Последняя битва. Штурм Берлина глазами очевидцев (Райан) - страница 85

Существовала и третья угроза жизни обитателей зоопарка. Время от времени смотритель Вальтер Вендт докладывал об исчезновении некоторых из своих редких подопечных. Было только одно возможное объяснение: некоторые берлинцы крали и забивали животных, чтобы пополнить свой скудный рацион.

Перед директором зоопарка Луцем Хеком стояла дилемма — дилемма, которую даже дружба с партнером по охоте, рейхсмаршалом Германом Герингом, да и с любым другим, если уж на то пошло, не могла разрешить. В случае длительной осады птицы и животные наверняка умрут от голода. Хуже того, хищные животные: львы, медведи, лисы, гиены и очень редкий, ценный павиан, которого Хек лично привез из Камеруна, могли разбежаться во время сражения. Как скоро, размышлял Хек, ему придется уничтожить павиана и пятерых львов, которых он так сильно любит?
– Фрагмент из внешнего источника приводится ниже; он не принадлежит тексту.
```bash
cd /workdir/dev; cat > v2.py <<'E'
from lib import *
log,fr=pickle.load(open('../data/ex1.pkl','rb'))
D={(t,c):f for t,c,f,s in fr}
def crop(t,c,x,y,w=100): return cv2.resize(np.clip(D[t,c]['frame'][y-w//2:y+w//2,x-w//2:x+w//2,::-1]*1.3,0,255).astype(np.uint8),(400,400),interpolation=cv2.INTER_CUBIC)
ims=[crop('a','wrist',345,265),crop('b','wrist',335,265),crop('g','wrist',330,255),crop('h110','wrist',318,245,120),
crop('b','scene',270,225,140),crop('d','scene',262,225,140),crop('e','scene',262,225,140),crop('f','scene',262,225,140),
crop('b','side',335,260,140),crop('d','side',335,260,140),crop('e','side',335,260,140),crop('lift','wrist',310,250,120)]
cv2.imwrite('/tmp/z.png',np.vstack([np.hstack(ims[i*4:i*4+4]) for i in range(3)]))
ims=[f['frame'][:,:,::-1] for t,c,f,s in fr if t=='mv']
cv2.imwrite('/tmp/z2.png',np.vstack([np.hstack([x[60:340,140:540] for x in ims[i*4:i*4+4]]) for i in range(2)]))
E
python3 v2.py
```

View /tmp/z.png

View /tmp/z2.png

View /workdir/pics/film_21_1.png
Густав Ридель, смотритель львов, который выкормил из бутылочки девятимесячных львят Султана и Бусси, уже решил: невзирая ни на какие приказы, он спасет маленьких львов. Ридель не был одинок в своих чувствах. Почти каждый смотритель придумал план спасения своего любимца. Доктор Катерина Хейнрот, жена семидесятичетырехлетнего директора разбомбленного аквариума, уже ухаживала за маленькой обезьянкой Пией в своей квартире. Смотритель Роберт Эберхард был одержим идеей защитить редких лошадей и зебр, доверенных его попечению. Больше всего Вальтера Вендта волновали десять зубров, близких родственников американского бизона. Они были его гордостью и радостью. Чтобы вывести их, ему потребовалась лучшая часть его тридцати лет в науке. Зубры были уникальными и стоили более миллиона марок, примерно четверть миллиона долларов.
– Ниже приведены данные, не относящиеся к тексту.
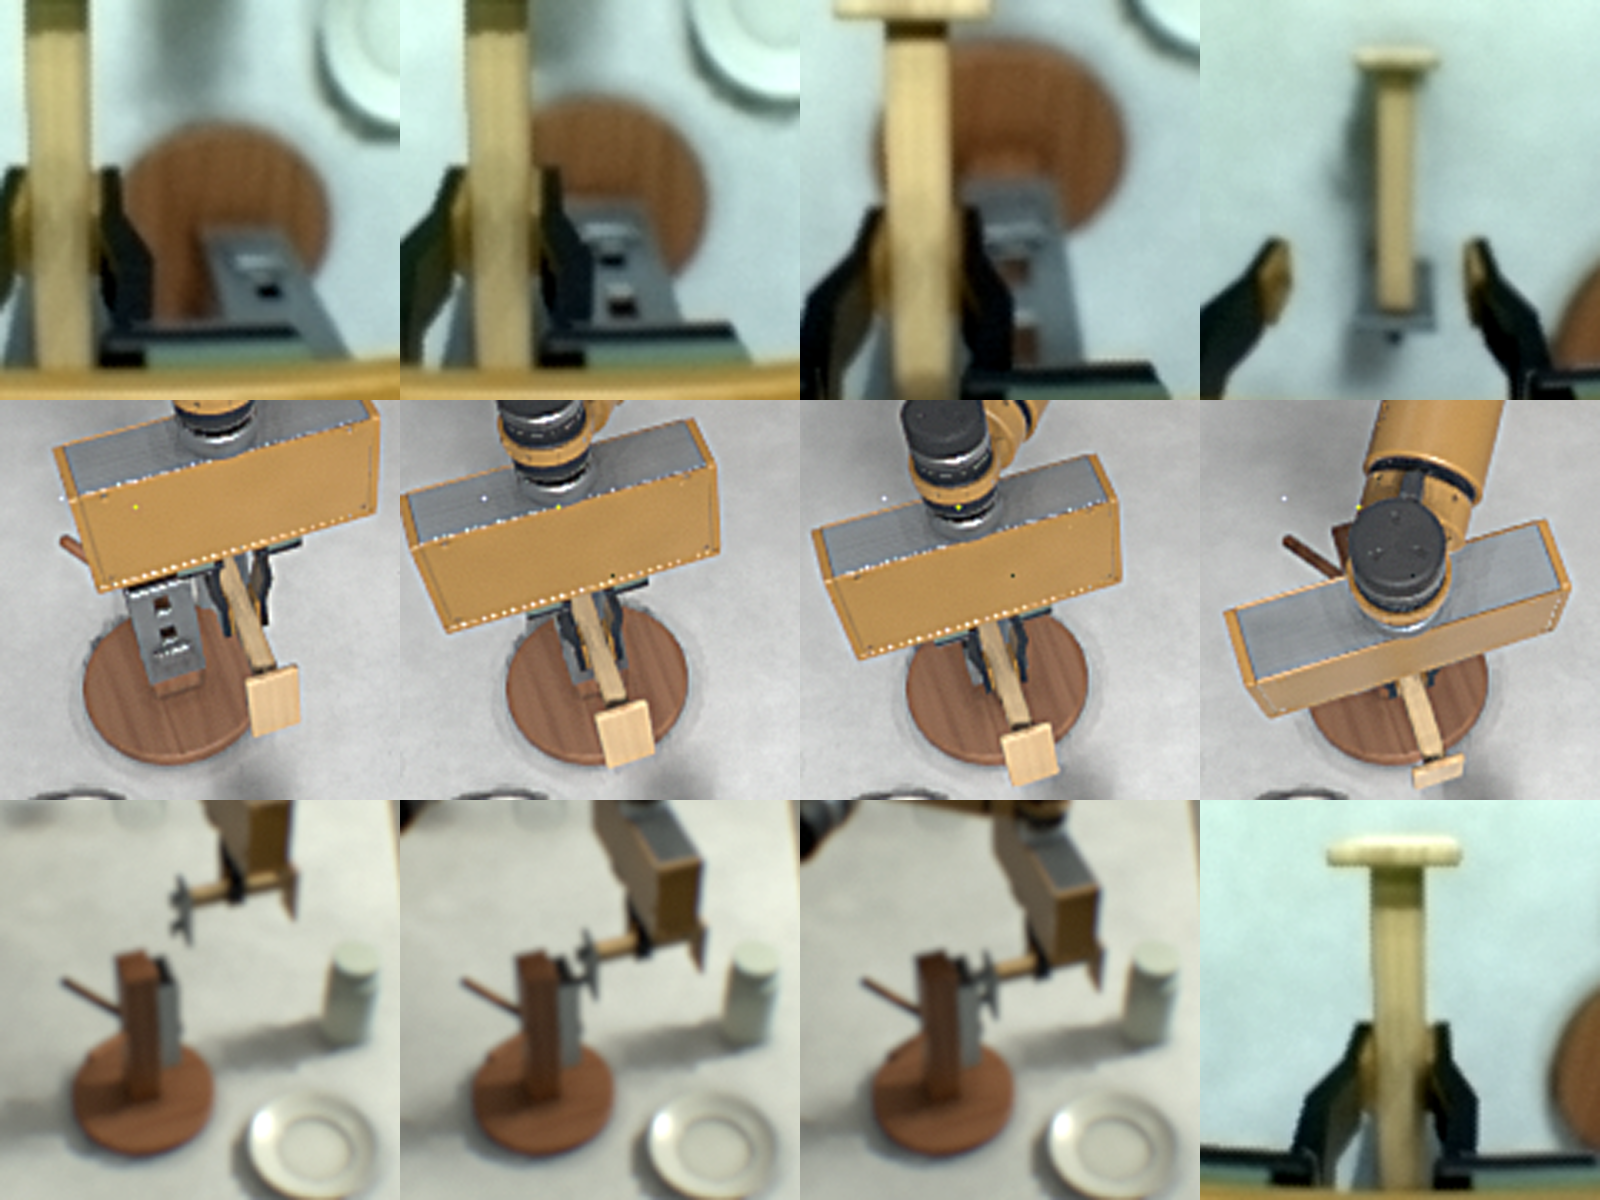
Что касается Генриха Шварца, смотрителя птиц, он больше не мог выносить страданий Абу Маркуба. Он подошел к пруду и еще раз позвал большую птицу. Когда

Абу приблизился, Шварц наклонился и нежно поднял его на руки. Отныне птица будет жить — или умирать — в ванной комнате Шварца.

* * *

Зал красного с золотом Бетховен-Халле в стиле барокко заполнился публикой.

Резкое постукивание дирижерской палочки, — и все стихло. Дирижер Роберт Хегер поднял правую руку и замер. За стенами зала, где-то в разоренном городе, взвыла пожарная сирена, и ее вой постепенно растаял вдали. Еще секунду Хегер позировал, затем его палочка опустилась и приглушенно забарабанили четыре барабана: в недрах огромного Берлинского филармонического оркестра зародился Скрипичный концерт Бетховена.

Деревянные духовые инструменты начали тихий диалог с барабанами. Солист Герхард Ташнер ждал, не сводя глаз с дирижера. Большая часть публики, заполнившей уцелевший концертный зал на Кетенерштрассе, пришла послушать блестящего двадцатитрехлетнего скрипача, и, когда ясные, как колокольчик, звуки его скрипки воспарили, растаяли и снова воспарили, они замерли в восхищении. Те, кто присутствовал на том дневном концерте в последнюю неделю марта, вспоминают, что некоторые даже тихо рыдали.